It is possible, as you show, to ignore this, and go on making the same
cognitive claims as were traditonally made, but that doesn't mean it makes
sense in terms of the world we live in. The sense it makes is in terms
of a long dead world-view which is being kept artificially alive in much
traditionally held Christian faith. This is at least a reasonable point
of view to take - as Spong does - although it has to be worked out in detail,
as he tries to do (not altogether successfully, in my view, because he
is too polemical, and somewhat careless).
{b} No, Spong's thesis is not false, logically and philosophically.
Nor is he simply saying that he finds theism hard to believe. He's saying,
and this will take considerable showing, that theistic language doesn't
make sense in terms of a lot of other language that we use. He's not saying
that you can't ignore this other language. You can, as you show. But that
doesn't mean that you can hold contemporary scientific and traditional
theistic views in suspension at once without severe conflict. Of course,
it might be possible to work through a form of theism that can be held
in concert with contemporary scientific beliefs. It doesn't seem to me
that anyone has done this yet, Keith Ward notwithstanding.
{c} First, you didn't refute his theses. You haven't even engaged his
argument.
{c2} Second, millions of Christians have left
the church precisely because they couldn't be modern people and Christians
at the same time, since the Church seemed quite uninterested in thinking
through its theology in contemporary terms. So they just slipped quietly
away. They're just as important (and their believing and questing is just
as important) as the ones that stayed. Besides, in my experience many who
stayed are asking questions too, and having their doubts.
{c3} Besides Spong doesn't publicly denigrate, vilify and betray the
faith of anyone, although, as I say, he is a bit too polemical. His image
of himself as controversial has got the better of him sometimes.
{d} It doesn't help to call your own
position (or the traditional position) on things the truth, or THE TRUTH.

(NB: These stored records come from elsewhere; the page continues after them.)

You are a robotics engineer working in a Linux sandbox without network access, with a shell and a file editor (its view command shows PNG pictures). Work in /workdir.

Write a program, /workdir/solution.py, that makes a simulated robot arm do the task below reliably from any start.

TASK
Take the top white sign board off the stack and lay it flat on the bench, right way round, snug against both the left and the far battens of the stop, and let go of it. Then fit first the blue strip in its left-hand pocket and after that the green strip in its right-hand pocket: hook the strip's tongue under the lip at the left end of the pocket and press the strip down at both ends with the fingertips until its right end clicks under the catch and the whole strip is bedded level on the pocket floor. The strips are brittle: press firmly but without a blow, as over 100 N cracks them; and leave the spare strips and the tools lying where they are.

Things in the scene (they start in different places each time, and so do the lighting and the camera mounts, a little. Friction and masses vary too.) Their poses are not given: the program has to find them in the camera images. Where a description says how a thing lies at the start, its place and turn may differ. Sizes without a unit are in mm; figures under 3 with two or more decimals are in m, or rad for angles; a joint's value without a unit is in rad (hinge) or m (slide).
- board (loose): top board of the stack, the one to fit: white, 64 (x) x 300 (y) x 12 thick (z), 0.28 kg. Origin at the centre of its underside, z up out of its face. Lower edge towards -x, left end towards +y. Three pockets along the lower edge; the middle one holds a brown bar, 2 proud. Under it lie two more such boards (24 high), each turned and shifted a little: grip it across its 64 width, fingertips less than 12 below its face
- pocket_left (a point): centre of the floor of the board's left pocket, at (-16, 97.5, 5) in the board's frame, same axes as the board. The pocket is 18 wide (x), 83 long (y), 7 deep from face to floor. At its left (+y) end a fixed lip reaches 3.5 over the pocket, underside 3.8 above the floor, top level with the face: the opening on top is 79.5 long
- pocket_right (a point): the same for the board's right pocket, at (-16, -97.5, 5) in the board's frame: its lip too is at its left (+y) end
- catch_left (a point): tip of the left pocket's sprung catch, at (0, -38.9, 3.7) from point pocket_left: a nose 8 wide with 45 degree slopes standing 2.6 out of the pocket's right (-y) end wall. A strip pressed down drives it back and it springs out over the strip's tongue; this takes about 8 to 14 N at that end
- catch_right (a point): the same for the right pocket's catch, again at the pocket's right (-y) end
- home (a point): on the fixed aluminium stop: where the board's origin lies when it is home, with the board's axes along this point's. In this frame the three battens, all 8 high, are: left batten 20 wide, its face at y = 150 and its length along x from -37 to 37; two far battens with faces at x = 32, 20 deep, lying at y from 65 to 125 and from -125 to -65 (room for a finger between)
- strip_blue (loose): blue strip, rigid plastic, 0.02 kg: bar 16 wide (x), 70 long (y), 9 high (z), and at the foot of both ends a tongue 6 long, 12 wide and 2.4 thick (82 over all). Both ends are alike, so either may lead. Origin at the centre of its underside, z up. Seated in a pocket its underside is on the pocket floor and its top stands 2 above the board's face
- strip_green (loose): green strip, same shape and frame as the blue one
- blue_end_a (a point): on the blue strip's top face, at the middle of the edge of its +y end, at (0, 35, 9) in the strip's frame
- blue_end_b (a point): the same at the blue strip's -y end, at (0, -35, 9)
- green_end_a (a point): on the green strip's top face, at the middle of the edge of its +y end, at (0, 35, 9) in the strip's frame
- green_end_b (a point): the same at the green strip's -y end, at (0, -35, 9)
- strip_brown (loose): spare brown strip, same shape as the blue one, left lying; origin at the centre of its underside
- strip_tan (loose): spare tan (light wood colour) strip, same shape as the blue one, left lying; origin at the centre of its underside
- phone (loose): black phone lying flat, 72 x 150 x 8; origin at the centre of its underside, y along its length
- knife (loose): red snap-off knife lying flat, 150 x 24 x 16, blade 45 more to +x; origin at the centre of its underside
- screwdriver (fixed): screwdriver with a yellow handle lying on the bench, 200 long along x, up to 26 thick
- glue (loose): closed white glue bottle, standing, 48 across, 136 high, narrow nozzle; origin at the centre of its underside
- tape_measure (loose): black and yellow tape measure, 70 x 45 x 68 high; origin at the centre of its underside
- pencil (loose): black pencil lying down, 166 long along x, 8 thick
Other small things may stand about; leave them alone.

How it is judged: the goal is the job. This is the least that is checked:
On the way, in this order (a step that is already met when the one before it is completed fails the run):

Perhaps the word truth is inaptly applied here. Instead of speaking about
the truth, a habit which has been so divisive and dangerous in the past,
and is still used, as you use it with a particularly sharp point, to dismiss
others and their search for religious understanding. It's a habit that
dies hard, but it's a nasty one. It is exemplified in your assumption that
refutation, QED, is in order. I don't think that's what Spong has in mind
when he asks people to debate with him. You can't do theology more geometrico,
which is why QED scarcely belongs in this discussion.
Incidentally, you say that Robinson came back to truth in the
end. Certainly, he became more traditional. The truth is not so easy to
find.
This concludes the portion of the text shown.